La temporada pasada, Bridges ganó los juegos de postemporada de los Knicks contra los Boston Celtics y Detroit Pistons gracias a sus manos Go Go Gadget que bloqueaban tiros o bloqueaban tiros. Se le ocurrieron los tiros de presión cuando Nueva York los necesitaba, aunque no llegaron mucho. Bridges fue traído aquí para ayudar a los Knicks a ganar un campeonato. Su trabajo está hecho.
«Las expectativas no importan», dijo Josh Hart, su actual amigo y ex compañero de equipo universitario. «Todos ustedes pueden darse cuenta, no hay nada que él pueda hacer.
«Él no llamó (al presidente de los Knicks) Leon (Rose) y le dijo: ‘¡Está bien, aquí está el paquete de compras!’ Se metió en esta situación y se puso manos a la obra. No estaríamos donde estamos sin él. Mira, ¿cuántos juegos nos ha ganado porque terminó en la división? Ha ganado partidos en todos los sentidos para nosotros. Por eso lo necesitamos. Por eso está aquí».
Bridges llevó dos vidas distintas en la NBA antes de unirse a los Knicks, y encontró una manera de combinar esas dos personalidades en Manhattan. Bridges fue seleccionado décimo en la general en 2018 por los Philadelphia 76ers, quienes cambiaron sus derechos a los Phoenix Suns. Pasó sus primeras cuatro temporadas y media con los Suns como especialista en 3 y D y se esperaba que simplemente defendiera al mejor jugador del equipo contrario y anotara tiros abiertos. Bridges era tan bueno en ese trabajo que los Nets lo querían a cambio de Kevin Durant. En Brooklyn, había menos expectativas sobre el éxito del equipo y Bridges fue el primero en llegar.

Mikal Bridges está en su segundo año con los Knicks y su compañero Josh Hart dijo: «No estaríamos donde estamos sin él». (Scott Galvin/Fotografía)
Bridges pasó de una tasa de uso del 15 por ciento en toda su temporada el año pasado en Phoenix a una tasa de uso del 24 por ciento en toda su temporada en Brooklyn. Para ponerlo en perspectiva, Jalen Brunson tuvo una tasa de uso del 29,4 por ciento la temporada pasada contra los Knicks. Brooklyn le dio a Bridges la libertad de ser un oficial.
Dos años después de su estancia en Manhattan, Bridges se sentía cómodo convirtiendo sus responsabilidades anteriores en un mega trabajo. Flota derribando triples abiertos creados por el talento que lo rodea. También hace el trabajo sucio para crearse culpa. A veces Bridges hace sentir su presencia, como al final de la remontada de 22 puntos de los Knicks en el Juego 1, cuando Bridges se deslizó por la cancha, tropezó y anotó un triple fallido por encima del brazo extendido de Evan Mobley. Ésa es la oportunidad y la confianza de la diez veces estrella.
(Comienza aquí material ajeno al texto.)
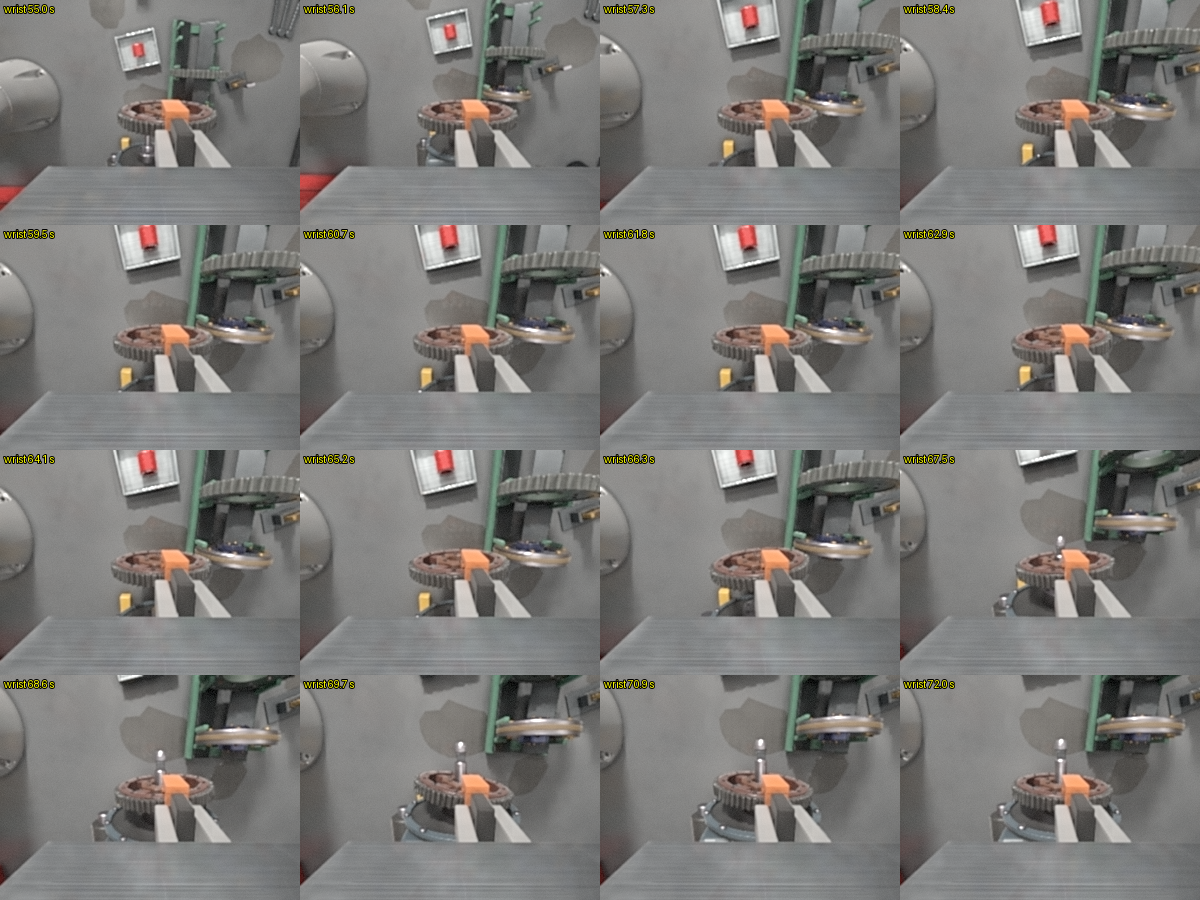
«En cierto modo, es una bendición», dijo su compañero de equipo de los Knicks, Landry Shamet, quien jugó con Bridges en Phoenix. «Te piden que hagas muchas cosas diferentes en tu carrera.
«Algunas noches, Mikal sólo hace cinco tiros, pero tiene que defender al mejor jugador, correr y mantenerlo por debajo de los 13 puntos o algo así. Cada noche es diferente».
Ganar el campeonato de la NBA es difícil. Hay demasiados factores involucrados en el grupo que eleva la calificación de Larry O’Brien al final de cada año, la persona que actúa como si fuera un método adecuado y le gusta oírse hablar. El mejor equipo de todos los tiempos nunca gana.
El objetivo de toda organización de la NBA es ser uno de los mejores equipos del deporte año tras año. Los Knicks han estado en esa posición desde que adquirieron a Bridges en un canje, y eso es lo que esperaba la directiva. De hecho, es lo único que cualquiera puede pedir.
Bridges funcionó bien para Nueva York. Es hora de que muera ese argumento.